Finjamos No Estar en Casa para Evitar las Visitas de los Nietos

Hoy he decidido poner por escrito algo que me pesa en el alma. Nunca pensé que llegaría el día en que dijera en voz alta: «No quiero que vengan los nietos». Me avergüenza admitirlo, pero toda historia tiene dos caras, y quizá, al conocer la nuestra, alguien pueda entender por qué mi esposa y yo nos escondemos en nuestro propio piso.

Tengo 67 años, y mi mujer, Carmen, 65. Nos convertimos en abuelos pronto: nuestra hija, Lucía, apenas tenía 30 años cuando nació su primera hija, la pequeña Sofía. Fue como si nos invadiera una nueva energía. Paseábamos su carrito por el Retiro, la mimábamos sin medida, comprábamos juguetes y disfrutábamos cada momento. Hasta bromeábamos: «Somos abuelos jóvenes, así lo aprovechamos todo». Entonces, parecía una bendición.

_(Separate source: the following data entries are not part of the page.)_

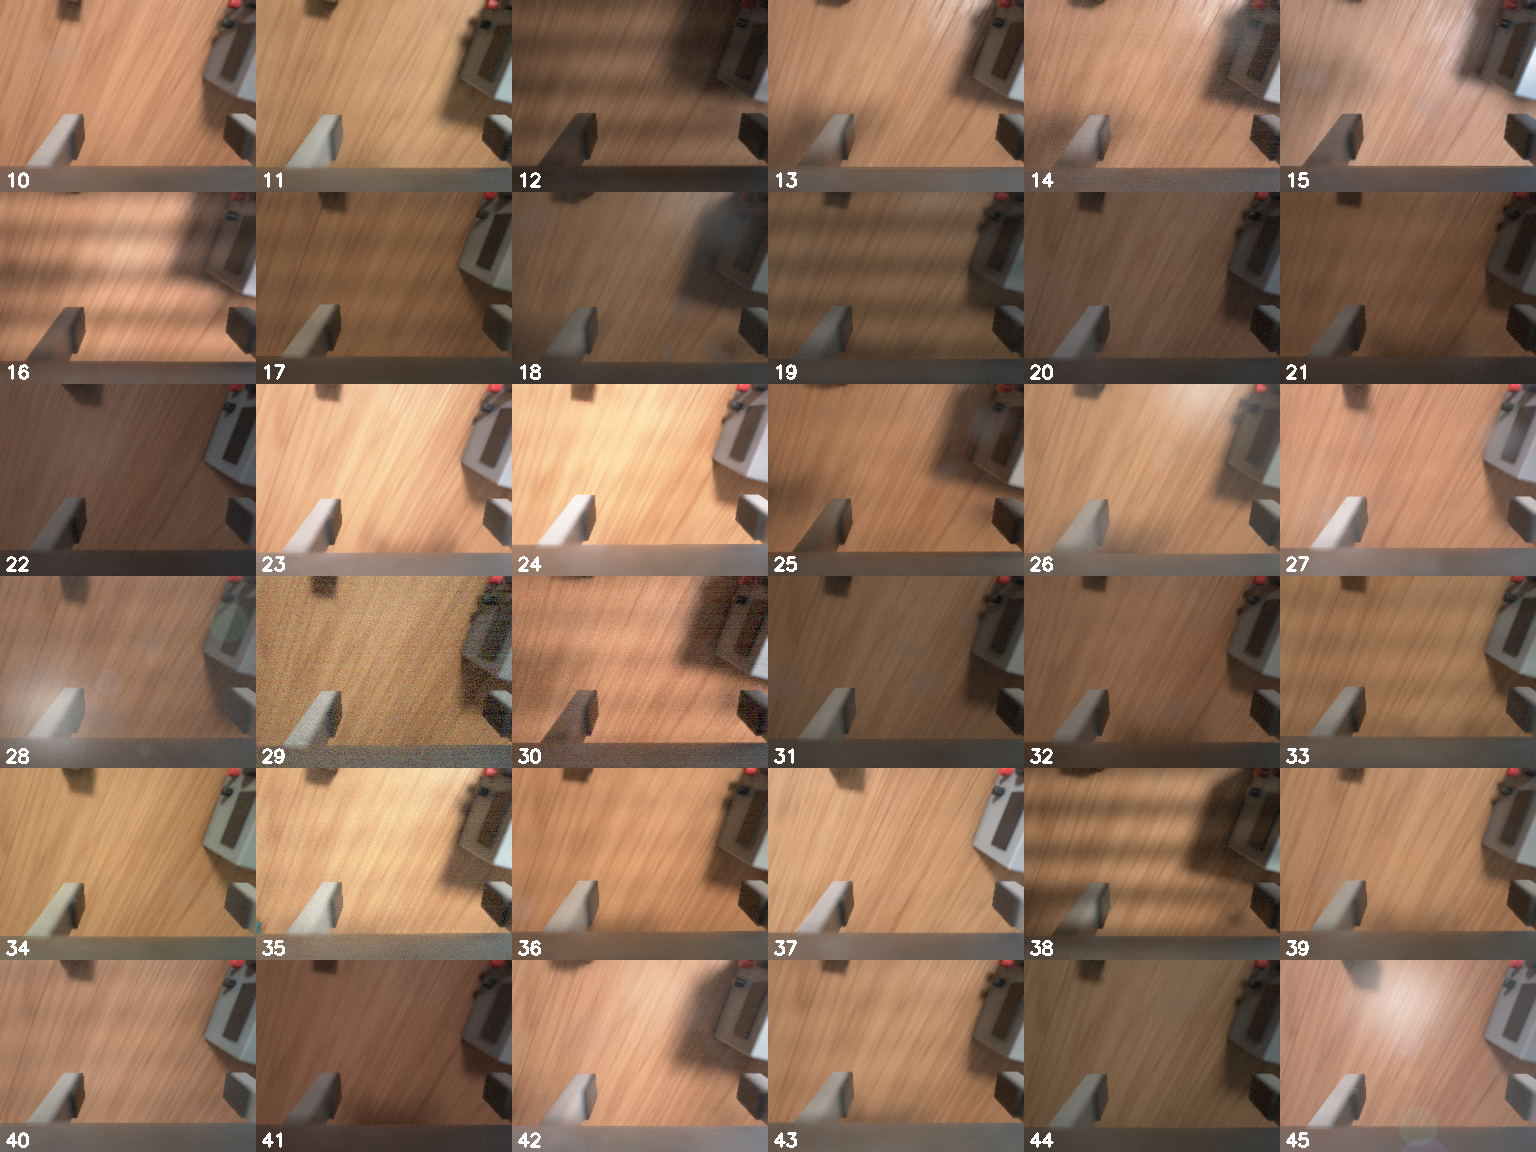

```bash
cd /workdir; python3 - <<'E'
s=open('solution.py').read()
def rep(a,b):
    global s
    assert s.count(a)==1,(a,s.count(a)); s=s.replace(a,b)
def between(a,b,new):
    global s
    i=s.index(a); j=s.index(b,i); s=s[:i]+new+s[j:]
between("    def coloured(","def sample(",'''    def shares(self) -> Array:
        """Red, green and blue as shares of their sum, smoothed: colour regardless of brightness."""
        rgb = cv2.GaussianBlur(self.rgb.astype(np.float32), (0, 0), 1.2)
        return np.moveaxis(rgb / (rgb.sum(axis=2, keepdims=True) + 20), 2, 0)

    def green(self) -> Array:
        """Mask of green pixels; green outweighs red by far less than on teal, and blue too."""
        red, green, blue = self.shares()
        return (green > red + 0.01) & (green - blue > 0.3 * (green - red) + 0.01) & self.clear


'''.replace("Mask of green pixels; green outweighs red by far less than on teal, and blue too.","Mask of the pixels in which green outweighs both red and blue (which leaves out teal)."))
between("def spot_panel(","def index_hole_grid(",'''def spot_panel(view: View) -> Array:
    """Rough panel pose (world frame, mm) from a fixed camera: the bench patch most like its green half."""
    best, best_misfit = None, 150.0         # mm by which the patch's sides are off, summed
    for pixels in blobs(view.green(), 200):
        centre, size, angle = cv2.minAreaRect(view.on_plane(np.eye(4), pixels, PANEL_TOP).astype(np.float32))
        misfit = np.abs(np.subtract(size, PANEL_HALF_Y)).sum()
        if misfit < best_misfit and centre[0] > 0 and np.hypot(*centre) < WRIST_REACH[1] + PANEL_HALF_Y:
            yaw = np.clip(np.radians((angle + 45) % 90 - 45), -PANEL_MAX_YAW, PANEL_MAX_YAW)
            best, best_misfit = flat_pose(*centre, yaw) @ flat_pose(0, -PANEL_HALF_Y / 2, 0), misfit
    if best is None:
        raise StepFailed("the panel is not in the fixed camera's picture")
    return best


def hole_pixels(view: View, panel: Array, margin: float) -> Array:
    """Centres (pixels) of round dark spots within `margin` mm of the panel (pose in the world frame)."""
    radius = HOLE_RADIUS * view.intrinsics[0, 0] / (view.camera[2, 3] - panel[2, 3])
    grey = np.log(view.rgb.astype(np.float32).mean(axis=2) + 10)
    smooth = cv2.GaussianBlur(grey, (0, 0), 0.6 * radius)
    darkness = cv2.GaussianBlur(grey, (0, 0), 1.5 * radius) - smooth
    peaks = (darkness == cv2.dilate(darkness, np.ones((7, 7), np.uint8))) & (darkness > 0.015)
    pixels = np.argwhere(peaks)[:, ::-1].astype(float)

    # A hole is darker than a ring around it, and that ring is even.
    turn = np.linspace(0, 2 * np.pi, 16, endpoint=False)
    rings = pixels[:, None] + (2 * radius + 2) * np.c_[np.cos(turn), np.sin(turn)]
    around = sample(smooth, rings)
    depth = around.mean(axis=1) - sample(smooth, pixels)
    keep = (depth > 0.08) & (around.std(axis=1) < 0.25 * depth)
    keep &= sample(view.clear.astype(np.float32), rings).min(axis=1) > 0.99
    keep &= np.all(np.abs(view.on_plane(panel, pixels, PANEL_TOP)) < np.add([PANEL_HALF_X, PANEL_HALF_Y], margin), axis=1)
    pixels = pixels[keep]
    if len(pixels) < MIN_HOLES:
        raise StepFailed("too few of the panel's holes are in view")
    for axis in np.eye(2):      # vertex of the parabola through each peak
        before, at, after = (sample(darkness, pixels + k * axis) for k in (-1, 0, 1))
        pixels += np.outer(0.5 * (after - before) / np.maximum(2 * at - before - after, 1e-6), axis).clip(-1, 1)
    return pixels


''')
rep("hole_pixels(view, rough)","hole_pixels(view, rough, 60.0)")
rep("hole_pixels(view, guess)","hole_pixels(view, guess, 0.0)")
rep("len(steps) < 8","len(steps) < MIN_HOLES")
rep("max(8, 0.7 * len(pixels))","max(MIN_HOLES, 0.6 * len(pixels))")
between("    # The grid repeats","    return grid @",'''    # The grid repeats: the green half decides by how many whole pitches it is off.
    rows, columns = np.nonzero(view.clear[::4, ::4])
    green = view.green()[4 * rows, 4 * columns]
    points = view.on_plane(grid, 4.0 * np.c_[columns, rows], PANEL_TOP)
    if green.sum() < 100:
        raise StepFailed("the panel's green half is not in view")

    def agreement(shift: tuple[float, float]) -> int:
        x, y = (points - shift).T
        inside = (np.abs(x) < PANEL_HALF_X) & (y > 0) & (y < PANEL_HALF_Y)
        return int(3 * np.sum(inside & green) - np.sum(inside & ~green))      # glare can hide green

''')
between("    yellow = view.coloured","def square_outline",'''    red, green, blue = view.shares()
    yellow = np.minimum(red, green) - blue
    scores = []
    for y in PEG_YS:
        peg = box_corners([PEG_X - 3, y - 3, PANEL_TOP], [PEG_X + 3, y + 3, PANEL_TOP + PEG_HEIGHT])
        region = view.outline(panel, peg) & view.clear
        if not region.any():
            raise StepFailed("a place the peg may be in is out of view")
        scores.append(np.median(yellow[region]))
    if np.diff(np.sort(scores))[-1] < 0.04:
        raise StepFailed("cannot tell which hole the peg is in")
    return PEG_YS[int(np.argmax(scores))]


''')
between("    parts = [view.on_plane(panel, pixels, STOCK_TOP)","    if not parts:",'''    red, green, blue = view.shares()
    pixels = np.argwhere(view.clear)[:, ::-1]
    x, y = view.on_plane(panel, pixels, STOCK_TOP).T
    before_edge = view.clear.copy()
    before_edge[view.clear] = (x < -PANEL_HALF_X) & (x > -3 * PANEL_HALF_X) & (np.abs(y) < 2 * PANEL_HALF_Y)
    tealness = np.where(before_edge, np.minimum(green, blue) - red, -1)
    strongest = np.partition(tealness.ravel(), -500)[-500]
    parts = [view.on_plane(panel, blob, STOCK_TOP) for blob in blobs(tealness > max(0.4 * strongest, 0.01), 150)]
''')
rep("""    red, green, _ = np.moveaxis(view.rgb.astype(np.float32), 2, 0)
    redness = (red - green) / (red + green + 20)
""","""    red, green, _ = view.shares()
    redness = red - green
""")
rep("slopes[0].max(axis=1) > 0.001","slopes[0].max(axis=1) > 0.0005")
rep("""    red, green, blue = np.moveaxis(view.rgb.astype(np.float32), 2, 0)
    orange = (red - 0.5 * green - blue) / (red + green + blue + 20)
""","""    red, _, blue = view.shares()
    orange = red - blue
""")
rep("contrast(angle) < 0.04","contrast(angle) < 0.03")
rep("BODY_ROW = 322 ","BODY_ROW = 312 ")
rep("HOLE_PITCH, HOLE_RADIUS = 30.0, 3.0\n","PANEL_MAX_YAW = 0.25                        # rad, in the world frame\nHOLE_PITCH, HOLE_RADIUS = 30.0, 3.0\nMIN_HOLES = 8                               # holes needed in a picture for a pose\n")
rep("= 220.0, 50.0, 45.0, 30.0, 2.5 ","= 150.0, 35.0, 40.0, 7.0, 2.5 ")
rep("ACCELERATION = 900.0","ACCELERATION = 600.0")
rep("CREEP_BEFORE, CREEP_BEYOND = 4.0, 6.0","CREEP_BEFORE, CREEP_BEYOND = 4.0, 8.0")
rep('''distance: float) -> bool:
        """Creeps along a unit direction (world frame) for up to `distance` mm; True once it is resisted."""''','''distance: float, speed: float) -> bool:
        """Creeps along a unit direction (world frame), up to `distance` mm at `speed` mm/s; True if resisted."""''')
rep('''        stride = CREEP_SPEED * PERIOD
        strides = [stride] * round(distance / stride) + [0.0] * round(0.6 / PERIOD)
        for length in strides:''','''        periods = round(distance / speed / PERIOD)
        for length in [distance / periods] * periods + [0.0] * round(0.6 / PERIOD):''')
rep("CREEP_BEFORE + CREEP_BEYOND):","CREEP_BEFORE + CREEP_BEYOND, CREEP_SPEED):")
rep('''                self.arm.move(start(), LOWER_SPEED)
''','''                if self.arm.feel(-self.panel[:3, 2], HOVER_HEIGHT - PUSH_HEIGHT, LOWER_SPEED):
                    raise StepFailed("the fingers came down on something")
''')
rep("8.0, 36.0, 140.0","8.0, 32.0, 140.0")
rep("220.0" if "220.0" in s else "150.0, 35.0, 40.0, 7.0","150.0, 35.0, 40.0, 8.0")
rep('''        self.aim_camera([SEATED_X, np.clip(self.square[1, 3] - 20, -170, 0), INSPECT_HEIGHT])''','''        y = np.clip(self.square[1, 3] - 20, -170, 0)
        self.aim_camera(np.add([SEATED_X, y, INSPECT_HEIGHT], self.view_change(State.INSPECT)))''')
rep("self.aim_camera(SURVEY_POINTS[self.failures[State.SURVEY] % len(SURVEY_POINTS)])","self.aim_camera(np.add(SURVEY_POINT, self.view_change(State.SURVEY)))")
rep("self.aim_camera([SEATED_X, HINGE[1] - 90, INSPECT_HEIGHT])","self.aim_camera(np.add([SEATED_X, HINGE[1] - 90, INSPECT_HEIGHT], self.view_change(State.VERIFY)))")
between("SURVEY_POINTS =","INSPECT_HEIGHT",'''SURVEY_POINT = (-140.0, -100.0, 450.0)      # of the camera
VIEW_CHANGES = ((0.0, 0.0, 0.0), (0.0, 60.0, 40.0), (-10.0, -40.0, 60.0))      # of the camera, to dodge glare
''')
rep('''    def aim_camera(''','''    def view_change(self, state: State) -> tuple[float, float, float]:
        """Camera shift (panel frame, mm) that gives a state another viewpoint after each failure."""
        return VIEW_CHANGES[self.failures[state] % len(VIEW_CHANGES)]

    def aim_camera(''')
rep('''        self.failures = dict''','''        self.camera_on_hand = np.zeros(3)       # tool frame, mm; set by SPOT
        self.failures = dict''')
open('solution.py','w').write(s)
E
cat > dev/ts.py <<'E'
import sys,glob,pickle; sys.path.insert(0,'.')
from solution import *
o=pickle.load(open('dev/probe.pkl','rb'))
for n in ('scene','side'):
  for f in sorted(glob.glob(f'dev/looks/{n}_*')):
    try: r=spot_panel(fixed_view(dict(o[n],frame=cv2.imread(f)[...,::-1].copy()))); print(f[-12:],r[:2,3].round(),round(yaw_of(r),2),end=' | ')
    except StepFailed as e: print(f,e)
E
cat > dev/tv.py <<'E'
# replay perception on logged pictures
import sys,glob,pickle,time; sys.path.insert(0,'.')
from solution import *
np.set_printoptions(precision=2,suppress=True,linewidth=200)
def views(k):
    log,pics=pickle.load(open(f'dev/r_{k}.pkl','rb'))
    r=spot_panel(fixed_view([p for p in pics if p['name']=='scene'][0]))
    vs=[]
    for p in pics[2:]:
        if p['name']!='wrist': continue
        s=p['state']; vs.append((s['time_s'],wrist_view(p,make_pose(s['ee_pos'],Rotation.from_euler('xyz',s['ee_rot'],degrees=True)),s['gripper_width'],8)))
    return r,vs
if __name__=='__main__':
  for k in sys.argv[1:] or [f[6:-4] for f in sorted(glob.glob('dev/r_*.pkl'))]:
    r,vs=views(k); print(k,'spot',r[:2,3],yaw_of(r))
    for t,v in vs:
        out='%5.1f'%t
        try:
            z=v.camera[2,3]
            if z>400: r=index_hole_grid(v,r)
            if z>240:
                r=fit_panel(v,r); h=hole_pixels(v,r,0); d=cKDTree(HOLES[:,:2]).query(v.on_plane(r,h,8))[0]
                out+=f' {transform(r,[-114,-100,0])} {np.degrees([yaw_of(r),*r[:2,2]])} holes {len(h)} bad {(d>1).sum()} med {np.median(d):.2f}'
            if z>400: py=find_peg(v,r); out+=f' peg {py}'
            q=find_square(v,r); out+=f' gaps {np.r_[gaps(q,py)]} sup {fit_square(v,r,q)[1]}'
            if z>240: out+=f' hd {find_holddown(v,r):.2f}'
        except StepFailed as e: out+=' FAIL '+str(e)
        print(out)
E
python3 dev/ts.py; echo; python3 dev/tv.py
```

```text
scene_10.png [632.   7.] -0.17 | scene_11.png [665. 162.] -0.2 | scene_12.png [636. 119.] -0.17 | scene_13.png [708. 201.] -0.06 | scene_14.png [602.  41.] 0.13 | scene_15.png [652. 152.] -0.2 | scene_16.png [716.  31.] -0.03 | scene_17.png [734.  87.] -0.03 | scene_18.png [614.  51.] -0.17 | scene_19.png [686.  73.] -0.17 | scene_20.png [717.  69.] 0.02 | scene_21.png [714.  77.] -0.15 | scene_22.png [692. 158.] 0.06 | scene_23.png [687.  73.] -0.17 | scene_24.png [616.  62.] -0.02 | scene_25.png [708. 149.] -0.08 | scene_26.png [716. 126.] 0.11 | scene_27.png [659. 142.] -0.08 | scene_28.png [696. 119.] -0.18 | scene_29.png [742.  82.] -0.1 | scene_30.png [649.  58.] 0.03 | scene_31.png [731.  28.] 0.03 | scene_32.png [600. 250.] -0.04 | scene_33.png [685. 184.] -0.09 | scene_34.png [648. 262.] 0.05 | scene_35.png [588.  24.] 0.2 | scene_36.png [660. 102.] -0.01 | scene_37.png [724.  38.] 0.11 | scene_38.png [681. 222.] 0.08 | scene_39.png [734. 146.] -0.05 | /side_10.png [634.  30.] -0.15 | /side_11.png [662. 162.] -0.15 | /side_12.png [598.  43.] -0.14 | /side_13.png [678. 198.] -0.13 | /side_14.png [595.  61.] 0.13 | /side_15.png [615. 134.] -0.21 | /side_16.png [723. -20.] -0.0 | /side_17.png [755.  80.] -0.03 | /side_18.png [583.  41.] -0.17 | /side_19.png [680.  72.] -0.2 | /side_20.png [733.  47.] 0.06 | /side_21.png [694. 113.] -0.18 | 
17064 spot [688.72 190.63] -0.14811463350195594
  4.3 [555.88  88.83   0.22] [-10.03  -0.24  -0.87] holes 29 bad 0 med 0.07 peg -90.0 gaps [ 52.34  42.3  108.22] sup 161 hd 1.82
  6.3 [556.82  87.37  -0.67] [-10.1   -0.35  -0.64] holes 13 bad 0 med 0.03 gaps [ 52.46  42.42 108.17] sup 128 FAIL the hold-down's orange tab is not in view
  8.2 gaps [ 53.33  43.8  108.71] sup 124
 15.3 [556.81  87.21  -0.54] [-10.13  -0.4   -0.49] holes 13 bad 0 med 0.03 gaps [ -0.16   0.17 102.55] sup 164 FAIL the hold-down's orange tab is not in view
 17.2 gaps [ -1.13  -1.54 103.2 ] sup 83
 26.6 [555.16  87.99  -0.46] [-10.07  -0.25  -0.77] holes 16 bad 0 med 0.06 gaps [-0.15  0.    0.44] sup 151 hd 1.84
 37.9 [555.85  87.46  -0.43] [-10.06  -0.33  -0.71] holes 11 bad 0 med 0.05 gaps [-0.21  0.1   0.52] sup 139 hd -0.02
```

Luego vino la segunda niña, Paula. La queríamos igual, las llevábamos los fines de semana, ayudábamos en lo que podíamos. Lucía no lo pedía éramos nosotros quienes insistíamos. Amamos a nuestros hijos y nietos. Pero después llegó el tercer parto gemelos. Y, de repente, todo cambió.

Con los niños, Lucas y Hugo, la casa se convirtió en un caos. Ya no eran visitas tranquilas, sino una guardería improvisada. Gritos, carreras, llantos sin fin un descontrol absoluto. No fue que dejáramos de quererlos, pero el agotamiento nos superó. A mí me operaron del corazón, y a Carmen los médicos le prohibieron cargar peso. Sin embargo, Lucía parecía no entender. Llamaba para avisar: «Vamos para allá», sin preguntar si nos venía bien. A veces aparecían sin avisar, como si fuera una obligación.

Un día, al verlos acercarse al portal, me acerqué a Carmen y susurré: «Vamos a hacer como que no estamos». Ella asintió en silencio. Apagamos las luces, nos quedamos quietos. Llamaron, tocaron el timbre, incluso intentaron abrir con llave pero nos escondimos como niños asustados.

Cuando se marcharon, Carmen lloró. No de alivio, sino de pena. «¿Cómo hemos llegado a esto?», preguntó. Y yo no supe qué decir.

Queremos a nuestros nietos, pero no somos una residencia con guardería gratis. Necesitamos vivir nuestros días con tranquilidad, estar a veces solo nosotros, leer un libro, ir al Teatro Real. No estamos obligados a ser canguros a tiempo completo.

Lucía se sintió herida al enterarse de que estábamos en casa y no abrimos. Dijo que nos habíamos vuelto egoístas. Pero yo pregunto: ¿es egoísmo desear un poco de silencio y respeto por nuestro tiempo?

No escribo esto para justificarme. Solo para recordar: envejecer no es una condena. Hasta los abuelos merecemos descanso y límites. Amar a los nietos no es permitir que nos agoten. Es cuidarlos, sin dejar de cuidarnos.